Our Research

Galactic Student Research Projects

Here are some possible Ph.D. research projects in Galactic Astrophysics, and related fields.

This list is meant to be representative and exact project descriptions will be agreed between you and your potential supervisor.

Spinning Dust in Circumstellar Envelopes

Supervisor: Albert Zijlstra

In recent years evidence has been found for a new component to the Galactic radio emission. It is seen in regions with little or no ionization, ruling out free-free emission as the origin. It is now believed to be due to small spinning dust particles. Dust forms in circumstellar nebulae, before being distributed over the Galaxy. In this project, the radio spectrum of circumstellar nebulae will be analyzed to find evidence for the excess emission, and determine the type of dust from which it originates

Post-AGB Stars

Supervisor: Albert Zijlstra

Stars like the Sun end their lifes with a phase of spectacular mass loss, when as much as 80 percent of their mass is ejected into space within a hundred thousand years. The ejecta rejuvenate the interstellar matter, and provide the dust and other raw materials for the next generation of star and planet formation. The cause of this superwind is not wel understood. Several projects involving this phase of evolution are offered. These include high-angular-resolution studies of the ejecta, the formation and compostion of the dust in the ejecta, interaction with the interstellar medium, and using the IPHAS survey of the Galaxy to look for real-time stellar evolution.

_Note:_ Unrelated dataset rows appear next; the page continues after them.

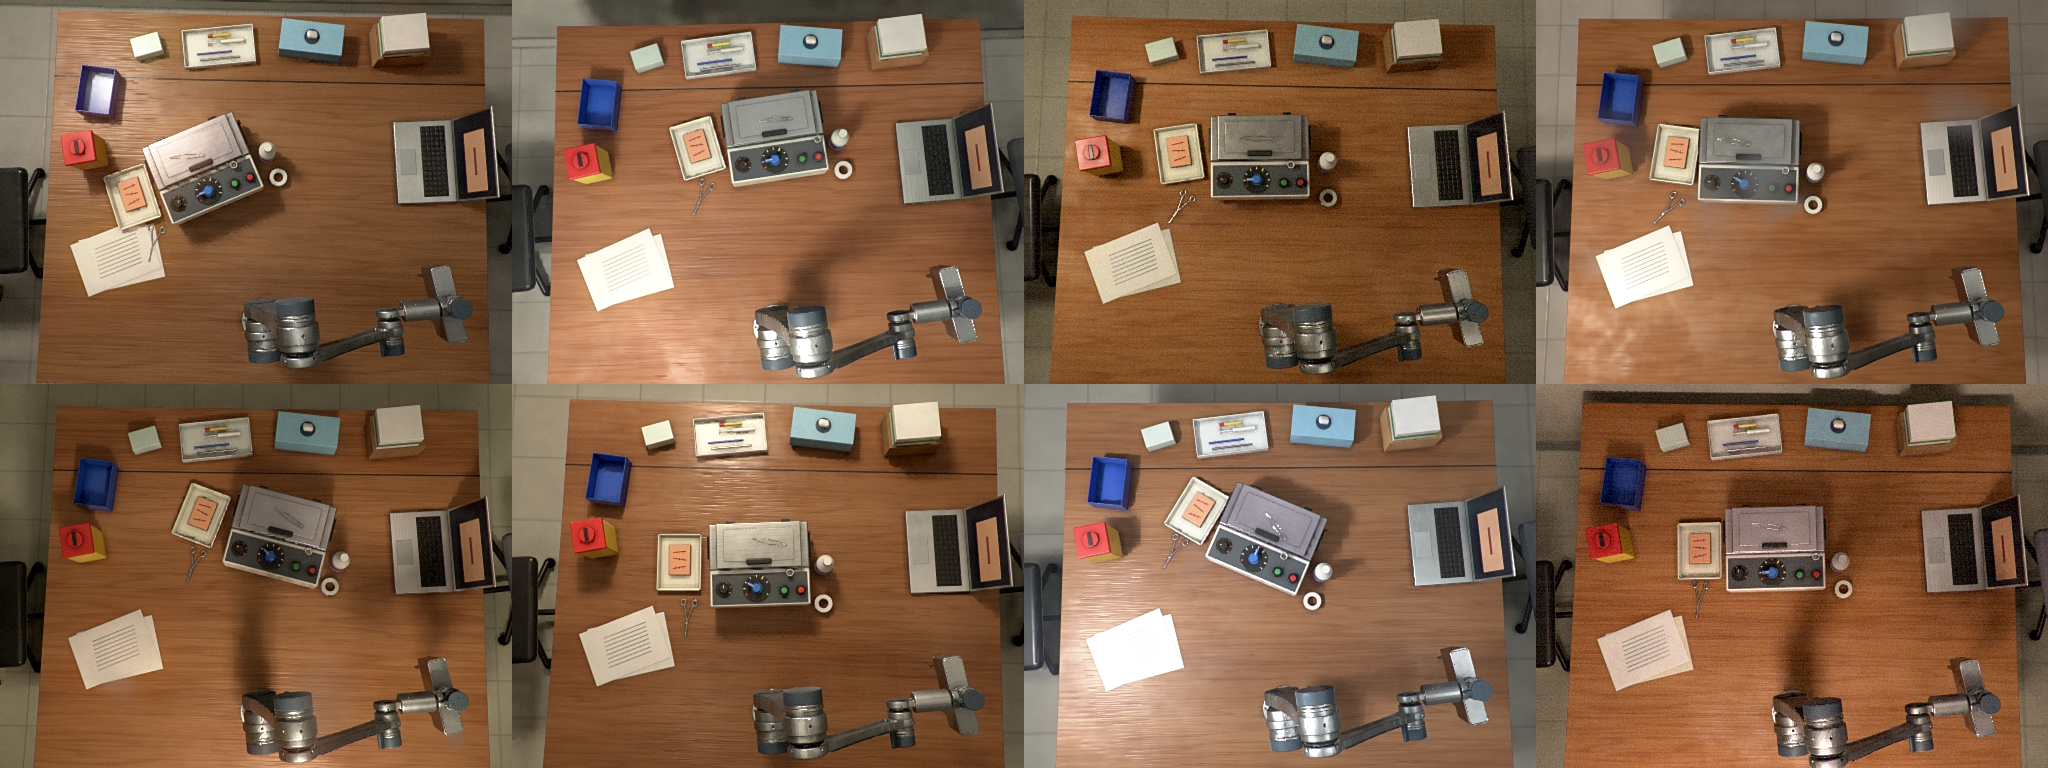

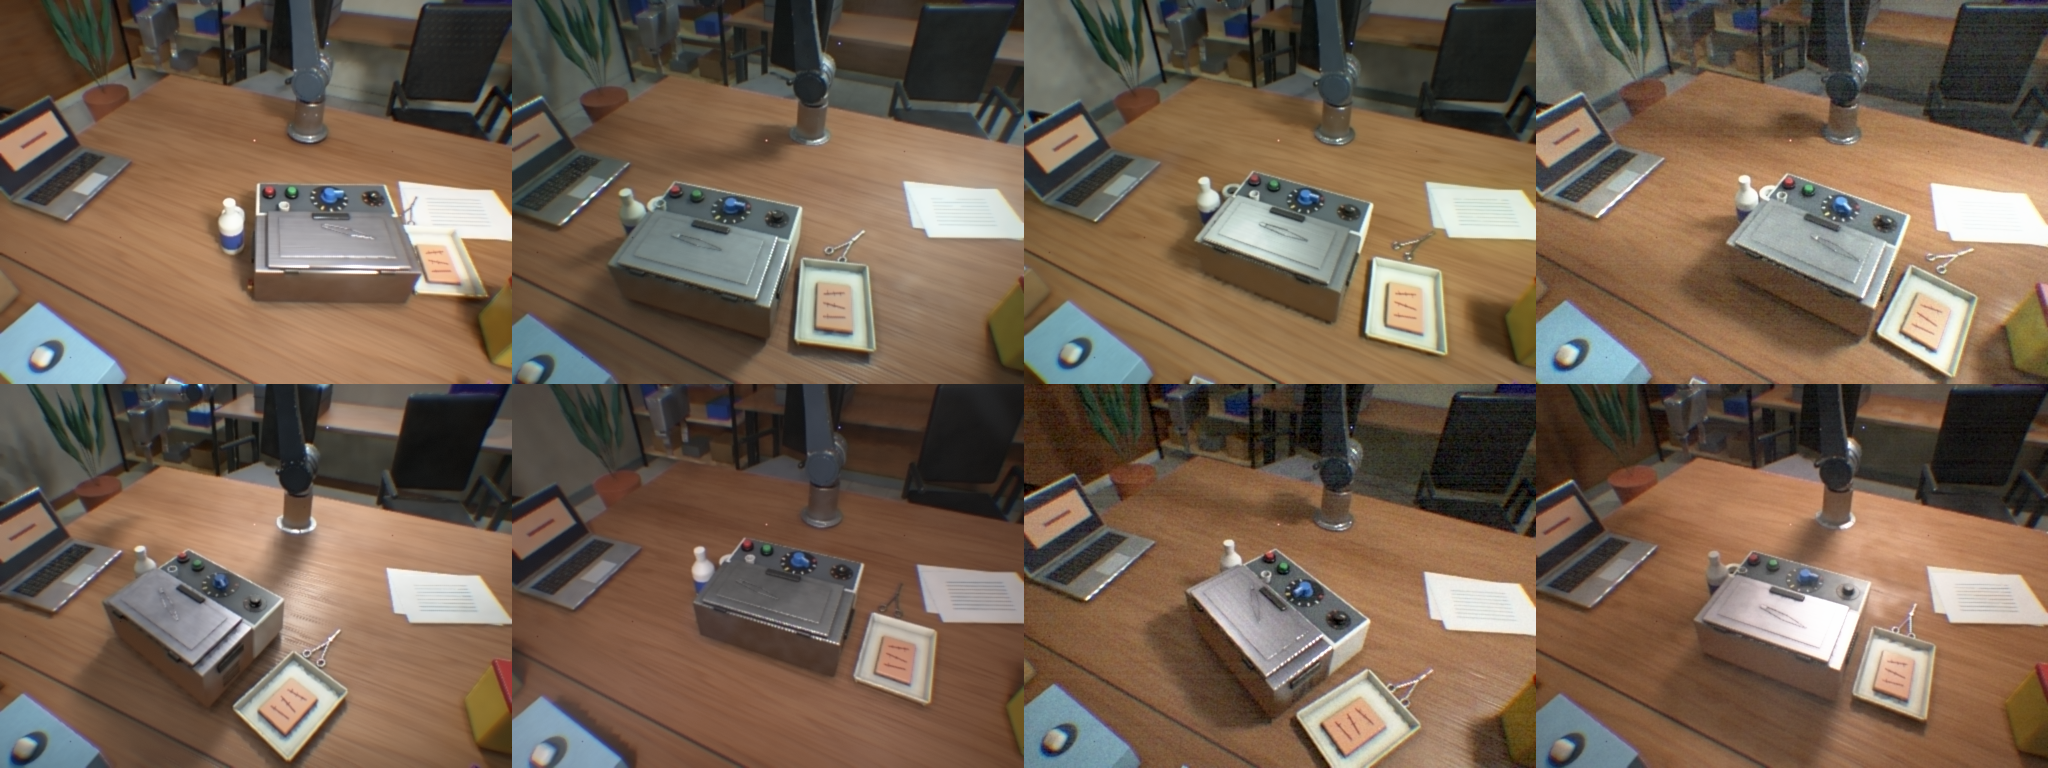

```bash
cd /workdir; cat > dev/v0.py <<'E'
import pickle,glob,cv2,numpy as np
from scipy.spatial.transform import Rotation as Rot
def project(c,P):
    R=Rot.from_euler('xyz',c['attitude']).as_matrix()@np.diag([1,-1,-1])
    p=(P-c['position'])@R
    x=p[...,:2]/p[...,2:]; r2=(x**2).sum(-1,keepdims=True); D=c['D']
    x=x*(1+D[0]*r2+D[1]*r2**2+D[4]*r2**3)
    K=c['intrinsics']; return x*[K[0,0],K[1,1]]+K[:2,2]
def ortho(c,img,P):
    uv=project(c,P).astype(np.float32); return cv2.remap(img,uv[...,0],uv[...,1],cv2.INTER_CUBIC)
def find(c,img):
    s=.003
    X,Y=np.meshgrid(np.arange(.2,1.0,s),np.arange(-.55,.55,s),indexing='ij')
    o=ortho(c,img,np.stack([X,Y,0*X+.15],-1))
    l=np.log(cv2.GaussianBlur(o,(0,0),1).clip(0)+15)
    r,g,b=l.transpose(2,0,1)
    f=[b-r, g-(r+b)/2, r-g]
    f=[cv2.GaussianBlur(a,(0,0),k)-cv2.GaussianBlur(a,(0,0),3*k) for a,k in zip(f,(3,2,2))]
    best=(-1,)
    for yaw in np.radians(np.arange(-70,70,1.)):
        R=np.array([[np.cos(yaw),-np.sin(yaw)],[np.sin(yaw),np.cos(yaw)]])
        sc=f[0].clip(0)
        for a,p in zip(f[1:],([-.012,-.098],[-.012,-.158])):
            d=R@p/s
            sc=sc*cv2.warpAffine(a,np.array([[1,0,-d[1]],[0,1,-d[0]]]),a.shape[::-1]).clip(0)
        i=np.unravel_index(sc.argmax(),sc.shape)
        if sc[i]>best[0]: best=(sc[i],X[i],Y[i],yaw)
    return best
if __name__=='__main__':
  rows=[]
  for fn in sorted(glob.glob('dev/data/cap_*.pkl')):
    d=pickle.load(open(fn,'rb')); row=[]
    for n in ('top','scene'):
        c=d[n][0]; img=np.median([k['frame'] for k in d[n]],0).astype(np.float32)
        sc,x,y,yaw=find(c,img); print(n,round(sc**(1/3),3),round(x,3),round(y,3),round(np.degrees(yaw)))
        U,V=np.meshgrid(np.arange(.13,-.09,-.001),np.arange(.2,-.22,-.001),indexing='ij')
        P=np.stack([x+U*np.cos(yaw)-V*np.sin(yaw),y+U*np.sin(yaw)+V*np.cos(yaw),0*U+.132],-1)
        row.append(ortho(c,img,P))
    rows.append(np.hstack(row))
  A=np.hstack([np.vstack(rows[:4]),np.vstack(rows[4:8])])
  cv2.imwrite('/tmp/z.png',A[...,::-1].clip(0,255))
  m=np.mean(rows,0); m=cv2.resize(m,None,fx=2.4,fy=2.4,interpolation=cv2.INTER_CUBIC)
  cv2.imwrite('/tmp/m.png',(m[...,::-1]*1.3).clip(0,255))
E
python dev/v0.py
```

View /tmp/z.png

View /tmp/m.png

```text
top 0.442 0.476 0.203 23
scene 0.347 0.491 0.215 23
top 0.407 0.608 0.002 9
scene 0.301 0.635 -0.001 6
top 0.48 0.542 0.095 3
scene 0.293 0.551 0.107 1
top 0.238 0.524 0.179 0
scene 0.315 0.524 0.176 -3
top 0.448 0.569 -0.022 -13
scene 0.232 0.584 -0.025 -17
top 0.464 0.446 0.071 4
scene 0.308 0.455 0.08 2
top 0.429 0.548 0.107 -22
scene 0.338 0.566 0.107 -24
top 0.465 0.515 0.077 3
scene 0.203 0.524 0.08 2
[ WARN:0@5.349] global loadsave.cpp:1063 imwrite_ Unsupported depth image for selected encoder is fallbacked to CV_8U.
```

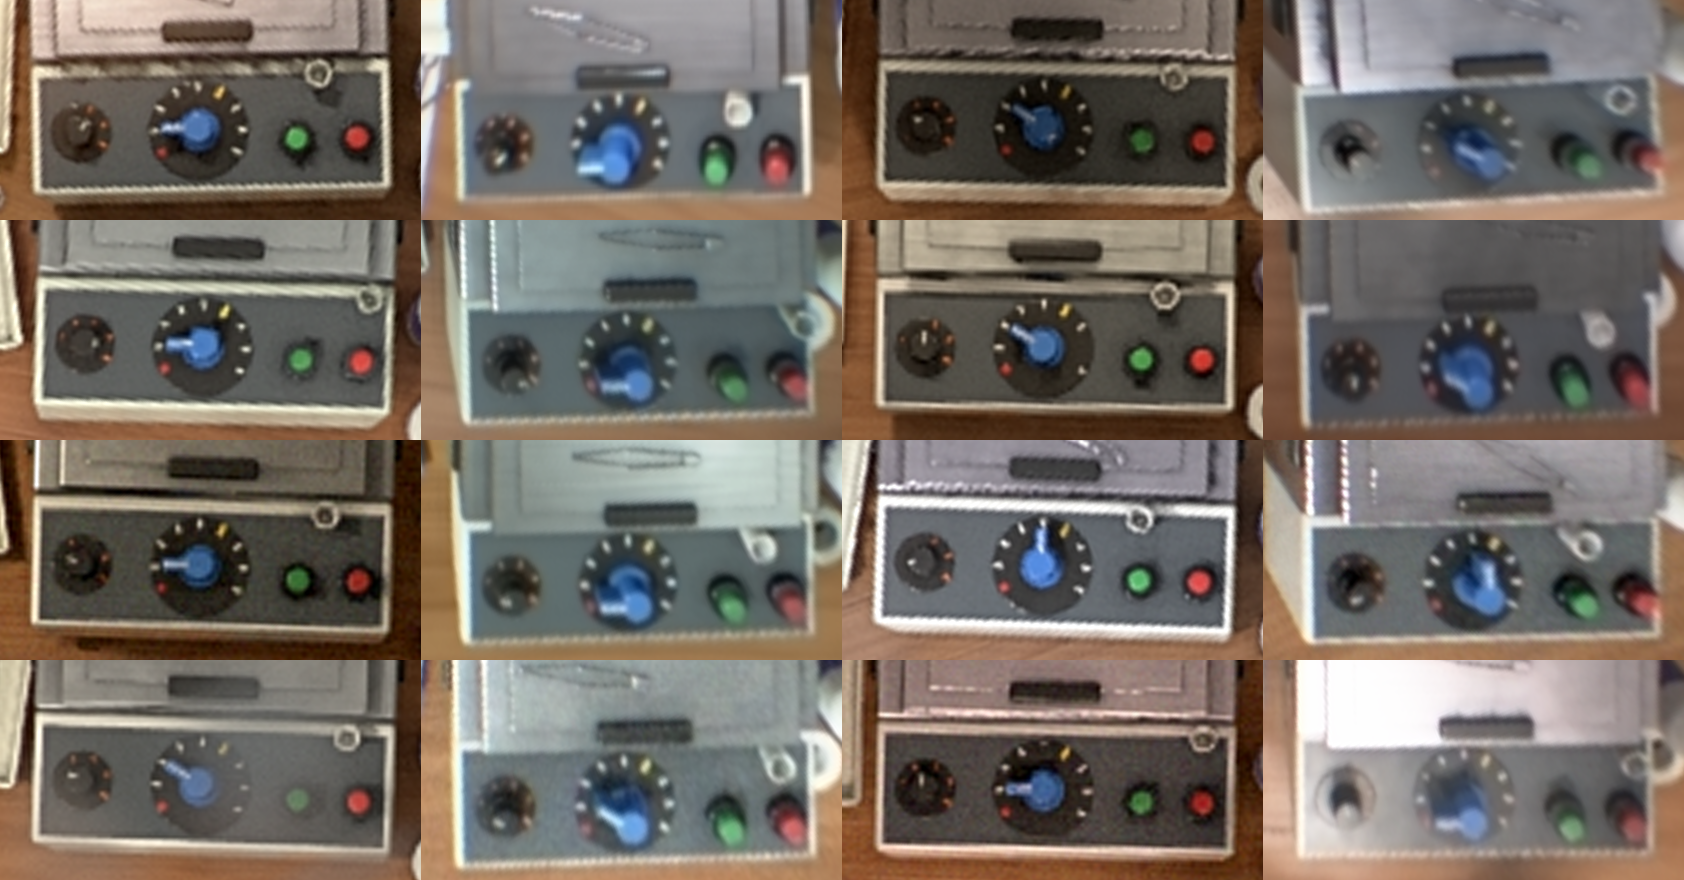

SiO Masers in Late-Type Stars

Supervisor: Malcolm Gray

Time-series data of SiO maser rings in Mira variables, taken with the VLBA and EVN interferometers, reveal one of the most spectacular dynamic environments in Astronomy. The structure of a shell changes substantially over a fraction of the pulsation period of the host star (pulsation periods are typically between 150 and 450 days). Successive shells of matter are injected into the pulsating circumstellar envelope by sub-photospheric shock-waves, and are eventually swept out into a dust- and molecule-rich stellar wind. The aim of the project is to produce a new computational model of the time-evolution of the SiO masers. This needs to incorporate new molecular data (rate-coefficients for SiO in collision with atomic and molecular hydrogen) and data from an improved hydrodynamic model, which can be made specific to individually chosen stars. Possible developments include the incorporation of polarization. The model should be capable of predicting the time-varying mass-loss rates in the inner envelope of the host star.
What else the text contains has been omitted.